18 July 2018 – Centenary of Nelson Mandela’s birth: to celebrate Land Rover’s 70th anniversary year and in the spirit of ‘Africa & Beyond’, the transcontinental Cape Town to Kathmandu Expedition began with a colourful send-off at the Nobel Square on Cape Town’s V&A Waterfront, the filling of the symbolic expedition Zulu calabash with cold Atlantic seawater and the unveiling of the expedition’s new ‘Madiba100’ Scroll of Peace and Goodwill.  It promised to be another great challenge for the same two All New Discoverys and faithful Defender 130 that successfully reached Africa’s most easterly point in Somalia in 2017.

And so started the frenetic, first leg through South Africa, with 12 Land Rover retailer events and plenty of Rite to Sight, Early Childhood Development and Rhino Art conservation education work.  Then it was all the way up the 2,400Km coastline of Mozambique, conducting malaria prevention with thousands of pregnant women and mums with young children, to reach the port of Dar es Salaam in Tanzania and ship the Land Rovers to Turkey.

In exotic Istanbul – huge excitement as the second leg of the expedition began with a crossing the Bosporus Straits from Europe to Asia by ferry, then following Turkey’s Black Sea coast to Georgia.  It was great to be back in the Landies again, but the fierce northern winter was coming and we certainly felt it – tackling high-altitude 4×4 passes clogged with snow, ice and mud in the high Caucasus Mountains close to the Russian border and enduring below-freezing temperatures in Armenia, before following ancient Silk Routes across the vast, empty deserts of the Islamic Republic of Iran, camping under cold, starlit skies.

In the dangerous Balochistan region close to Afghanistan, we had to run the gauntlet of military convoys with heavily armed police escorts to reach Islamabad, the capital of Pakistan, and an enthusiastic welcome from the Pakistan Land Rover community and the South African High Commission.

A few days later, a major expedition objective achieved – and a historic moment for the expedition Land Rovers – as our All New Discoverys became the first in the world to travel the famous Khyber Pass to the Afghanistan border and then, in freezing conditions, complete the treacherous 800-kilometre-long Karakoram Highway in northern Pakistan.  It’s not called the ‘highest paved road in the world’ for nothing as it twists and turns through the three greatest mountain ranges on Earth – the Himalayas, the Karakorams and the Hindu Kush – Shova Mike did much of it on his mountain bike.
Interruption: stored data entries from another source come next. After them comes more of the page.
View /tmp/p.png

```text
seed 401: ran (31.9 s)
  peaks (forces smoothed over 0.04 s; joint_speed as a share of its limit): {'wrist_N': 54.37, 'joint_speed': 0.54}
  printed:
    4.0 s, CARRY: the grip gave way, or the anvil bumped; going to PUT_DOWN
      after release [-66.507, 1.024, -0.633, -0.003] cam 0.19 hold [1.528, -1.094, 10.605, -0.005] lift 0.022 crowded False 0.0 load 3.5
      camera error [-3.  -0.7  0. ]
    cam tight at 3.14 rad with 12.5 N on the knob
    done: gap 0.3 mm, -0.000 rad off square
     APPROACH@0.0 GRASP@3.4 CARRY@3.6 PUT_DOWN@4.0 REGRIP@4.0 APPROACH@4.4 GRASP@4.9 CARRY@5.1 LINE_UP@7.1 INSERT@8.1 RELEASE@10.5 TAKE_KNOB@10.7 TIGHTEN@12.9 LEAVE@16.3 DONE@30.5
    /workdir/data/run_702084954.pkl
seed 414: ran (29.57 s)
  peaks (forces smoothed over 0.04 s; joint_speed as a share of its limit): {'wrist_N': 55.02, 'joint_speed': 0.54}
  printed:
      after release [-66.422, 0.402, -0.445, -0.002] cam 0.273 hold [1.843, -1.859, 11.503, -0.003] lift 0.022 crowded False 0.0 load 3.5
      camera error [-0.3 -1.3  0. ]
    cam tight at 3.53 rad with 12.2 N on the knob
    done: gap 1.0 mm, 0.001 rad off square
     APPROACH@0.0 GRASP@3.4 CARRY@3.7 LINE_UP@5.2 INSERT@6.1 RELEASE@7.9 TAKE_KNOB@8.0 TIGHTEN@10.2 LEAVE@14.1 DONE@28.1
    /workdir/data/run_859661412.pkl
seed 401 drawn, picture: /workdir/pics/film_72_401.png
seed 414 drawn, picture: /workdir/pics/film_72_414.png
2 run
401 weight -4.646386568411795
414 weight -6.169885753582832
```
Wow!

Crossing into India at the Wagah border, the overcrowded roads of northern India threw a new set of ‘dodgem car’ challenges, before the entry stamps banged down in our passports and we finally entered the Mountain Kingdom of Nepal.  After months of planning, endless paperwork and 10 countries now behind us, at last we could taste victory!
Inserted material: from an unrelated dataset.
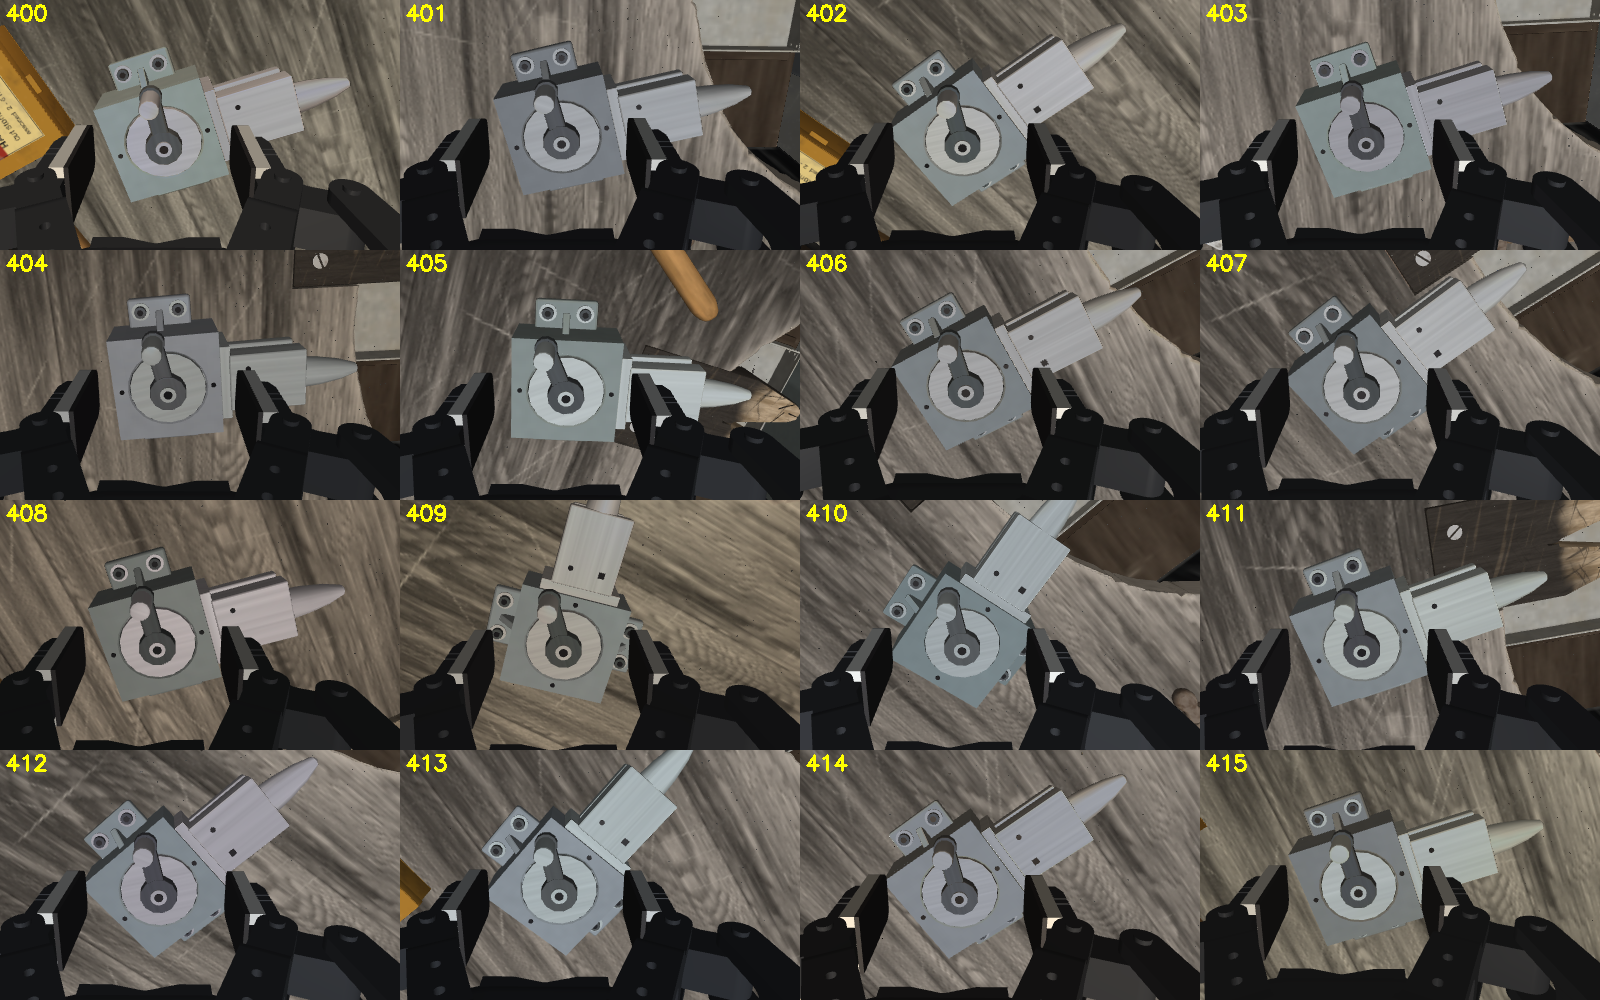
First stop was Chitwan National Park, home to a small but growing population of the critically endangered Asian One-Horned Rhinoceros.  What a heartwarming moment – handing over the Rhino Art messages against rhino poaching from children that we’d carried all the way from South Africa in the Land Rovers, and receiving reciprocal messages of solidarity from Nepalese children.  It’s the first time these two globally important rhino conservation countries have connected in such a profound way, through the voices of their children.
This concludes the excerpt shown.